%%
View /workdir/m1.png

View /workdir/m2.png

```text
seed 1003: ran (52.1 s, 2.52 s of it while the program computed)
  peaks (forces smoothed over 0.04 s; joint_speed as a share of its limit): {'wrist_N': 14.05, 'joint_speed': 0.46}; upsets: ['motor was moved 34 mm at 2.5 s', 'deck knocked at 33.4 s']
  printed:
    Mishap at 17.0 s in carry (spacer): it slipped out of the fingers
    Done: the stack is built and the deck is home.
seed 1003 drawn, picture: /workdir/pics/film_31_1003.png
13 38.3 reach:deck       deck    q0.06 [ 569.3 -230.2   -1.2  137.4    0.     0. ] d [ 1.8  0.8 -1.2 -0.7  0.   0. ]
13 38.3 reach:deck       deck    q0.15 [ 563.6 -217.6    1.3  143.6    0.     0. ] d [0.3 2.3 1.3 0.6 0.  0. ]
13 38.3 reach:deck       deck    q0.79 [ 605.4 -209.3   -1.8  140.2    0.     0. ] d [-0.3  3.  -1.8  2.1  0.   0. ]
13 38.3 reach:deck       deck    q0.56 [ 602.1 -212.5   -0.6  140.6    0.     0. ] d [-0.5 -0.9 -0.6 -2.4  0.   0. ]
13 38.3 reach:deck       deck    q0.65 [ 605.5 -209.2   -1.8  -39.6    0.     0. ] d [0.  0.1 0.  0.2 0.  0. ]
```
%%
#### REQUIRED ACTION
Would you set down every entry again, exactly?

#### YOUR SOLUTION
View /workdir/m1.png

View /workdir/m2.png

```text
seed 1003: ran (52.1 s, 2.52 s of it while the program computed)
  peaks (forces smoothed over 0.04 s; joint_speed as a share of its limit): {'wrist_N': 14.05, 'joint_speed': 0.46}; upsets: ['motor was moved 34 mm at 2.5 s', 'deck knocked at 33.4 s']
  printed:
    Mishap at 17.0 s in carry (spacer): it slipped out of the fingers
    Done: the stack is built and the deck is home.
seed 1003 drawn, picture: /workdir/pics/film_31_1003.png
13 38.3 reach:deck       deck    q0.06 [ 569.3 -230.2   -1.2  137.4    0.     0. ] d [ 1.8  0.8 -1.2 -0.7  0.   0. ]
13 38.3 reach:deck       deck    q0.15 [ 563.6 -217.6    1.3  143.6    0.     0. ] d [0.3 2.3 1.3 0.6 0.  0. ]
13 38.3 reach:deck       deck    q0.79 [ 605.4 -209.3   -1.8  140.2    0.     0. ] d [-0.3  3.  -1.8  2.1  0.   0. ]
13 38.3 reach:deck       deck    q0.56 [ 602.1 -212.5   -0.6  140.6    0.     0. ] d [-0.5 -0.9 -0.6 -2.4  0.   0. ]
13 38.3 reach:deck       deck    q0.65 [ 605.5 -209.2   -1.8  -39.6    0.     0. ] d [0.  0.1 0.  0.2 0.  0. ]
```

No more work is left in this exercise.